A minimalist definition of democracy necessarily focuses on just a few attributes of democracy. As a result, it is impossible to differentiate between degrees of “democraticness” of different countries. Moreover, the chosen attributes may not be typical of or exclusive to democracy (such as good governance or citizen influence), and may not include some necessary attributes. For example, Polity IV, perhaps the most widely used measure of democracy, does not sufficiently incorporate actual citizen participation, as opposed to the mere right of citizens to participate.

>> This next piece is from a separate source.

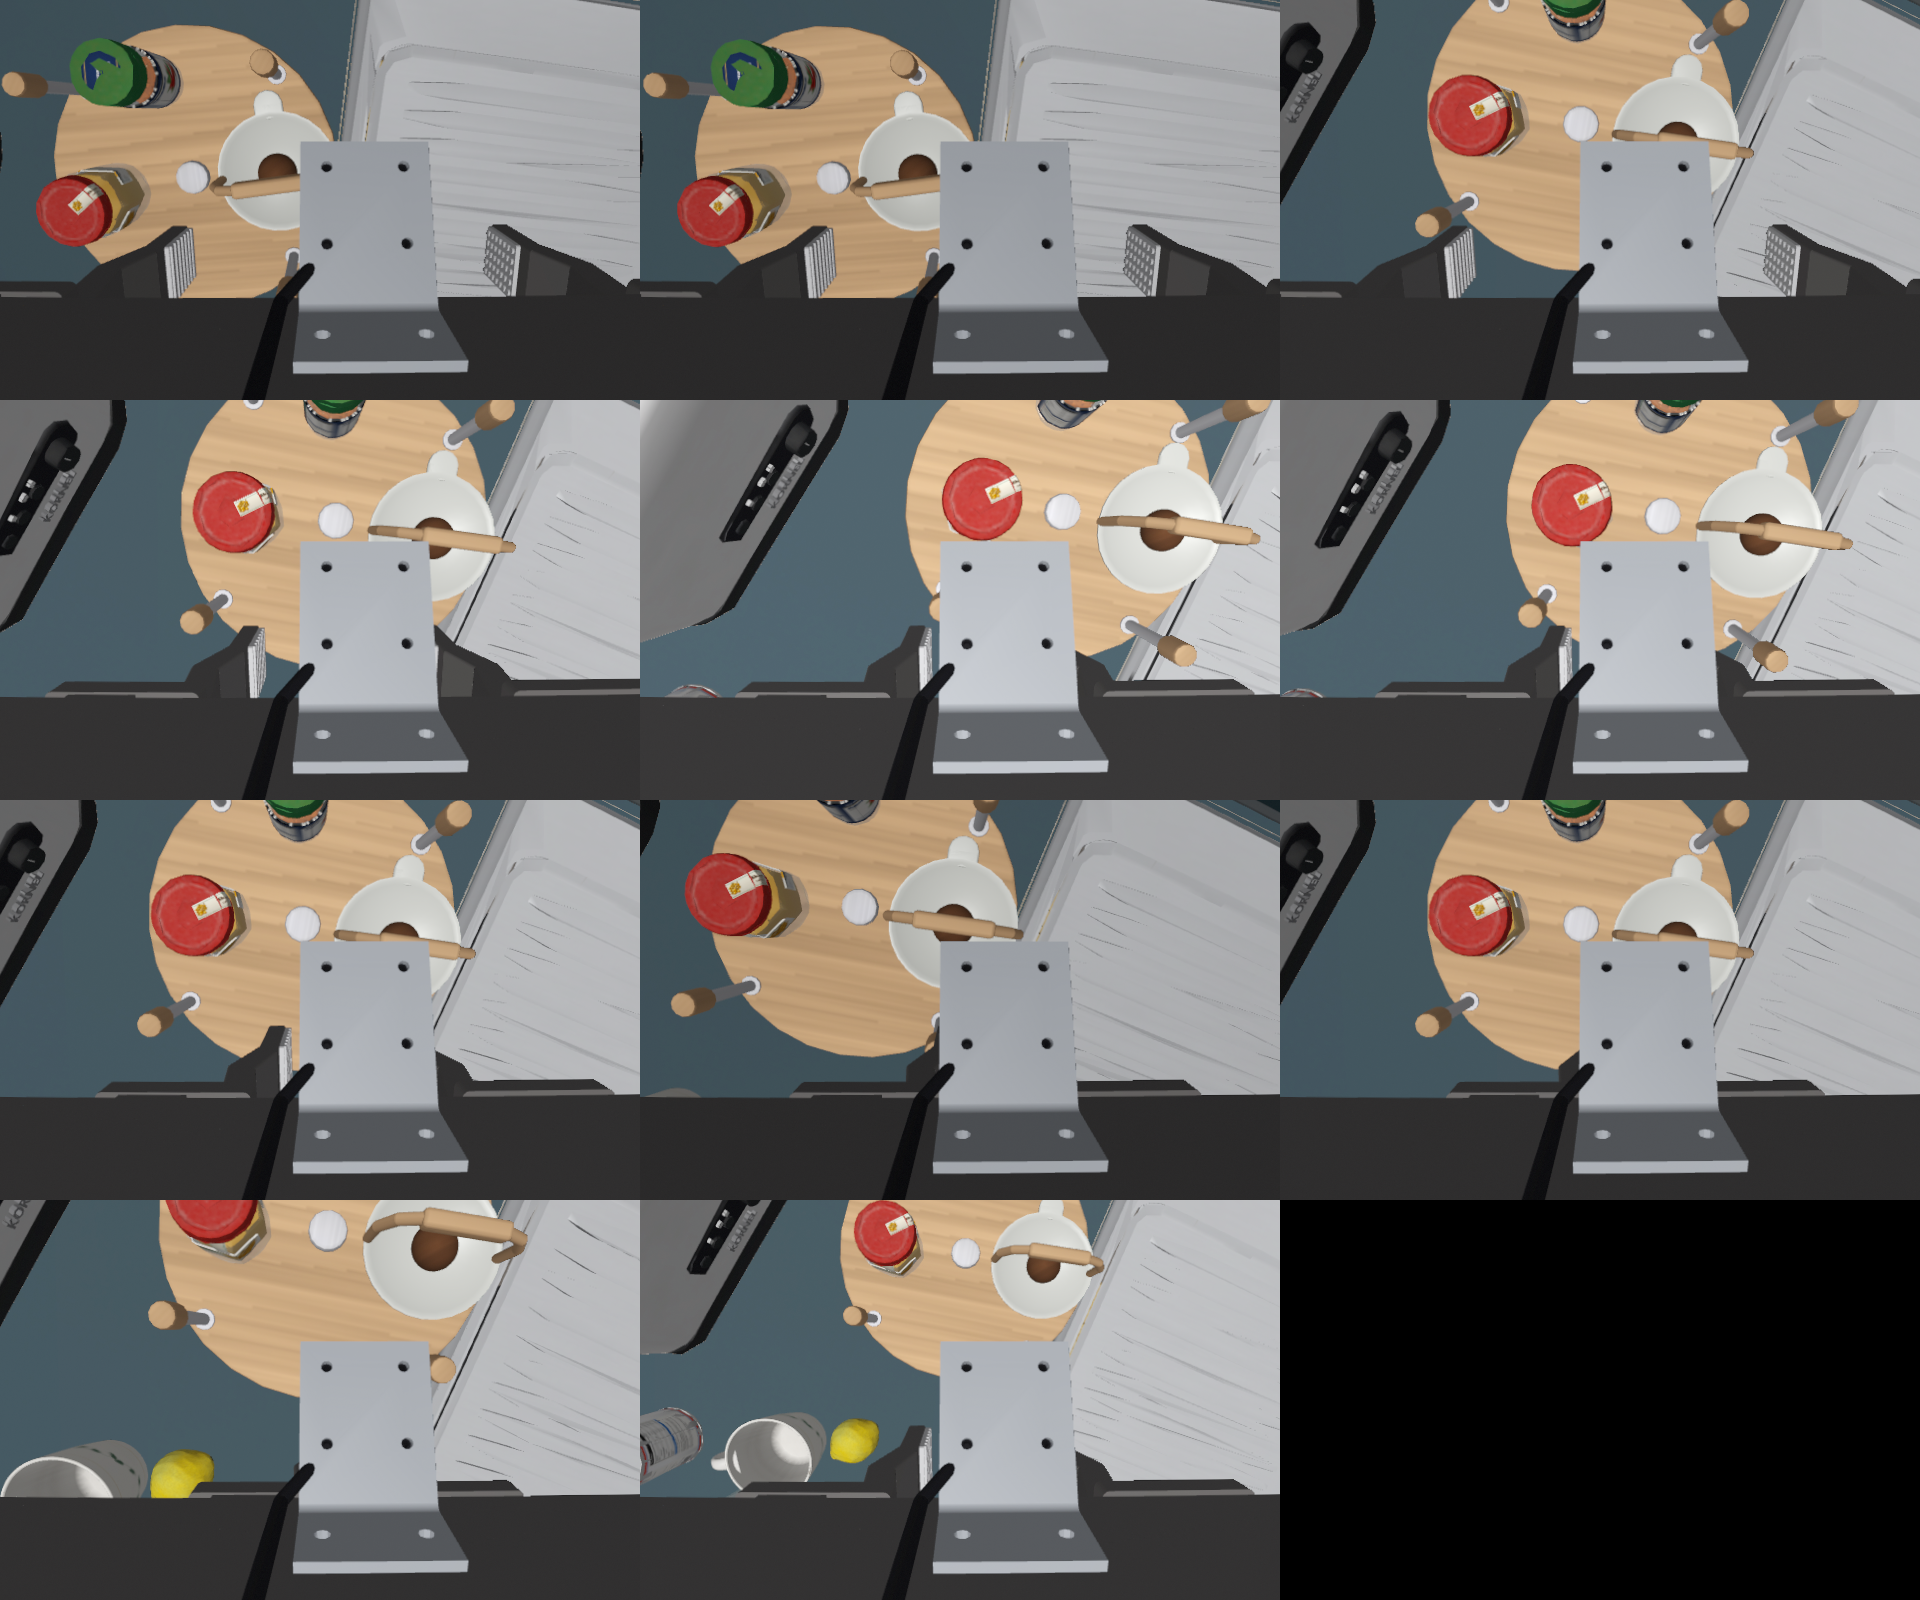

I think it’s fair to say that a country that gives its citizens the right to vote but doesn’t actually have many citizens voting, can hardly be called a democracy.

Acceptability of the measurement vs controversy

A disadvantage of maximalism is that the measurement will be more open to controversy. The more attributes of democracy are included in the measure, the higher the risk of disagreement on the model of democracy. As said above, people have different ideas about the number and type of necessary attributes of a democracy, even of an ideal democracy. If the only attribute of democracy retained in the analysis is regular elections, then there will be no controversy since few people would reject this attribute.

Balancing

So we have to balance meaning against acceptability: a measurement system that is maximalist offers a lot of information and the possibility to compare countries beyond the simple dichotomy of democracy/non-democracy, but it may be rejected by those who claim that this system is not measuring democracy as they understand the word. A minimalist system, on the other hand, will measure something that is useful for many people – no one will contest that elections are necessary for democracy, for instance – but will also reduce the utility of the measurement results because it doesn’t yield a lot of information about countries.